Patients with osteoporosis, in particular postmenopausal osteoporosis, make up the largest group of BTM assay recipients, where it is used to assess fracture risk and/or to guide therapy and monitor response.
We set up a task force, in collaboration with the International Osteoporosis Foundation, to identify a consensus reference standard BTM. Although we believe in its clinical usefulness, a thorough review of current reports has indicated that there are insufficient data to guide the use of any particular BTM for clinical use, despite the availability of a body of evidence to suggest that they may be useful. For example, of 22 studies that reported on the relationship between a BTM and future risk of fracture, 18 linked elevated BTM level with fracture risk (1). However, the problem is that a number of BTM assays have been used in these studies, so no apparent benefit has been found for any one particular BTM as a bone formation or a bone resorption marker.

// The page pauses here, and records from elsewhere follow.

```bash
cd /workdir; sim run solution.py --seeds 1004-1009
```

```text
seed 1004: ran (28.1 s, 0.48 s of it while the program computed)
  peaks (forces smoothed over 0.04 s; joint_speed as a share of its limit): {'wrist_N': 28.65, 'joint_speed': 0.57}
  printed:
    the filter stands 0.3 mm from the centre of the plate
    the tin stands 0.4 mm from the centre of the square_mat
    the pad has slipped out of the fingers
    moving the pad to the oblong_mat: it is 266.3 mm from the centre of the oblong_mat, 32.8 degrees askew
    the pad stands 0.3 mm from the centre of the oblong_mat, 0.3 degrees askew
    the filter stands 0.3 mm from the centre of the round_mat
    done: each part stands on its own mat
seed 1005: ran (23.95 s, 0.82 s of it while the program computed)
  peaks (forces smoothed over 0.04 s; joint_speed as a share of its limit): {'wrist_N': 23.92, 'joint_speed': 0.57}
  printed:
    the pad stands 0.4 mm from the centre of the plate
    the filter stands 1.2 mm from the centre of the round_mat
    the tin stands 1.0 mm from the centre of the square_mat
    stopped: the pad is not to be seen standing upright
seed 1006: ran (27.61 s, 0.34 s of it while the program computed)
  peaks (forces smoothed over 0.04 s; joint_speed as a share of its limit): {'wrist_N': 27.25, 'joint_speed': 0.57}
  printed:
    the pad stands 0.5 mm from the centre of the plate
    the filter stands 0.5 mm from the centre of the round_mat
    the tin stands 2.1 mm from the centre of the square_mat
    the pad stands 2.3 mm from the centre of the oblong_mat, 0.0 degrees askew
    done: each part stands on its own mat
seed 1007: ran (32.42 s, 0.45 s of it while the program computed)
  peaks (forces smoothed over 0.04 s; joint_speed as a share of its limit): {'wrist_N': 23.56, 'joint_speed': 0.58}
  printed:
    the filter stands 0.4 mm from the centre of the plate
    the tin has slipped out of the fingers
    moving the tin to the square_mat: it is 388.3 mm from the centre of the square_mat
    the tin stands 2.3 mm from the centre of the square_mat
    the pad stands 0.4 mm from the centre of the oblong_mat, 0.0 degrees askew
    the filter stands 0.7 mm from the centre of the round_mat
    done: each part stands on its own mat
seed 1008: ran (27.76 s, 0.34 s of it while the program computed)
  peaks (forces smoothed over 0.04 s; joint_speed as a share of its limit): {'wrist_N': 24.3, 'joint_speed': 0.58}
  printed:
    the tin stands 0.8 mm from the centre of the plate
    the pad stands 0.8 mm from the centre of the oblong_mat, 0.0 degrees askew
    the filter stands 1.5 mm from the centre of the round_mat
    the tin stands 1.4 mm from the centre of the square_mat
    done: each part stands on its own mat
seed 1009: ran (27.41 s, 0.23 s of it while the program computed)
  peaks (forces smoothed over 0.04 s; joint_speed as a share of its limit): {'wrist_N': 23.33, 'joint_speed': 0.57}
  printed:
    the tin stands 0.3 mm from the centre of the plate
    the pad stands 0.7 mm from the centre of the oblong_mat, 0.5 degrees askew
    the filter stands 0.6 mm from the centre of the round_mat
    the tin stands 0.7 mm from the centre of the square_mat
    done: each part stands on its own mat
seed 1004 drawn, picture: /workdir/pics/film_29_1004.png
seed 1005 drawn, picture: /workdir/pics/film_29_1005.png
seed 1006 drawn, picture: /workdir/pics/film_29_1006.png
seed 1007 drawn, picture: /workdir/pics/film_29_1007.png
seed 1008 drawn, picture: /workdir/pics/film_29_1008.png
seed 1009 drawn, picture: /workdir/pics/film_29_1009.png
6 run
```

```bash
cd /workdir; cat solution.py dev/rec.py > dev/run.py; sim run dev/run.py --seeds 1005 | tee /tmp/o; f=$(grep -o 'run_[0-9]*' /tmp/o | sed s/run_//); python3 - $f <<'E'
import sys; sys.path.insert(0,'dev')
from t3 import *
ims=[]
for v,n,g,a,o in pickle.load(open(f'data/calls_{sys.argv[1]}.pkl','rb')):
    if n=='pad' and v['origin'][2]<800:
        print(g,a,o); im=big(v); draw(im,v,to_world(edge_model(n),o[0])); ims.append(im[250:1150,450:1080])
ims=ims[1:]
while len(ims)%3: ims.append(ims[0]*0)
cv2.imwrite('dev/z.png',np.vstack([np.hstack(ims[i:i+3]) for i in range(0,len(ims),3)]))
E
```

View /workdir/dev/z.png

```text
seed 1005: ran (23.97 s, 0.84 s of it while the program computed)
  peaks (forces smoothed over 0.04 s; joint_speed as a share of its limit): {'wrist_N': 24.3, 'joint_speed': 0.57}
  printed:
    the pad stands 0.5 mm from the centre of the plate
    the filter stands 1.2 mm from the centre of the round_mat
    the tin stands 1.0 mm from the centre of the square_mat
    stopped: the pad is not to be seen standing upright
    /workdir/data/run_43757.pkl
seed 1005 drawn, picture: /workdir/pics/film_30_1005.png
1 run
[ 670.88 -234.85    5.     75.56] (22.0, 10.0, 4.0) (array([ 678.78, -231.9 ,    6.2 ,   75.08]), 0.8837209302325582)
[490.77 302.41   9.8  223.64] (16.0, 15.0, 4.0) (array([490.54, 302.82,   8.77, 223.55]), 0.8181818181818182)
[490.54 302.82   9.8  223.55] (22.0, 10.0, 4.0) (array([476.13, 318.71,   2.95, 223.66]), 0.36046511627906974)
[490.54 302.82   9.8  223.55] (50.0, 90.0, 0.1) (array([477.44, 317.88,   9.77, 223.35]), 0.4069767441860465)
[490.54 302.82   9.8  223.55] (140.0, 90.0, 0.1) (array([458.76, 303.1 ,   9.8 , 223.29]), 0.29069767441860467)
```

Based on our own research of these reports, we agreed that serum beta-CrossLaps (β-CTx) appeared to be a suitable bone resorption marker, and procollagen type 1 amino-terminal propeptide (PINP) was a suitable bone formation marker.
A second working group from the North American National Bone Health Alliance also conducted a review and reached the same conclusions.
We’re now in a position to investigate this further, but we do have some concerns: we are currently investigating whether or not current commercial clinical assays for serum β-CTx and serum PINP provide comparable results. Once we are satisfied that all assays are producing comparable results, we can confidently conduct metaanalyses of clinical trial data where these assays have been used and combine data from all assays used by clinical laboratories.
Our plan is to calculate the discrepancies in measurements for these BTMs across different manufacturers, reagent lot numbers and laboratories. Our goal is to establish the least significant change for each BTM that will allow clinicians to confidently analyze data irrespective of the clinical lab or assay used.
Right now, I admit that it’s not guaranteed that our recommendations will be incorporated into clinical guidelines. A major immediate task is to reduce variation between BTM levels so that only variation in bone turnover is being assessed. If we achieve this first and foremost, the clinical use of BTMs for fracture prognosis can be optimized. However, there is still a lot about the basic physiology of BTMs that is not understood; for example, we know that levels of some BTMs are markedly affected by eating. Initially, this was attributed to calcium consumption, based on the rationale that calcium affected calciotropic hormones and, therefore, indirectly affected bone turnover (2). But more recently, it’s been suggested that gut hormones, such GLP-1, markedly affect serum β-CTx levels (3), while another BTM, osteocalcin, might actually be a hormone that regulates whole energy metabolism of the body (4). If whole energy metabolism is related to BTMs, there will be a great deal of variation between individuals independent of their bone status.
Irrespective of ongoing research, we will not be able to proceed further unless we successfully conduct the studies and harmonization of the assays as planned.
- S. Vasikaran et al., “Markers of Bone Turnover for the Prediction of Fracture Risk and Monitoring Osteoporosis Treatment: A Need for International Reference Standards”, Osteoporos. Int., 22, 391–420 (2011).
- H. A. Morris, “Vitamin D and Health Outcomes”, Ann. Lab. Med., 34, 181–186 (2014).
- J. S. Walsh, D. B. Henriksen, “Feeding and Bone”, Arch. Biochem. Biophys., 503, 11–19 (2010).
- M. Ferron, J. Lacombe, “Regulation of Energy Metabolism: Osteocalcin and Beyond”, Arch. Biochem. Biophys., 561, 137–141 (2014).
Howard Morris is a professor of medical sciences at the University of South Australia, vice president of the IFCC and chair of the IFCC-International Osteoporosis Foundation Working Group on standardization of bone marker assays.